Production of D/L-βHBA using the precipitation method was more effective than using IEX. The tube feed solution used had a minimum pH of 3.5. Capillary D-βHB measurements were between 0.1 and 0.4 mmol/L and venous were at 0.1 mmol/L or below. Minerals and serum pH were within the normal range. During application of D/L-βHBA, gastrointestinal discomfort occurred and no clinical improvement was observed.

Conclusions

The use of D/L-βHBA in the therapy of severe MADD could be a good addition to the use of classical ketone body salts. The observed gastrointestinal side effects were of a mild nature and could not be specifically attributed to the D/L-βHBA treatment. In short-term application, no clinical benefit and no substantial increase of D-βHB in serum were noted. No tendency towards acidosis or alkalosis was observed during the entire period of treatment.

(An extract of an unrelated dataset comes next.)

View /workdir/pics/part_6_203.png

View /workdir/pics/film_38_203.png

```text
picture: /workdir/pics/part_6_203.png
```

Keywords: MADD, Ketone bodies, Ketone body salts, β-Hydroxybutyric acid, Ketone body therapy, Metabolic disease

1. Introduction

Multiple acyl-coenzyme A dehydrogenase deficiency (MADD; OMIM #231680), also known as glutaric aciduria type II (GAII), is a autosomal recessively inherited disorder of mitochondrial fatty acid oxidation [1,2]. The basis of the disorder is a functional impairment of the electron transfer flavoprotein with its two subunits ETFA and ETFB or of the ETFDH (synonym ETF-QO) [3]. Caused by the functional impairment of the flavoproteins, a deficit in the utilization of fatty acids and some amino acids occurs [4]. The phenotypes for MADD are named according to the severity of the enzymatic defect. The onset of the first type is neonatal with congenital anomalies, the second has the same onset but without anomalies, and the third one has a mild and/or later onset of symptoms [5]. Severe MADD is clinically characterized by severe myopathy, cardiomyopathy, and leukodystrophy [6,7].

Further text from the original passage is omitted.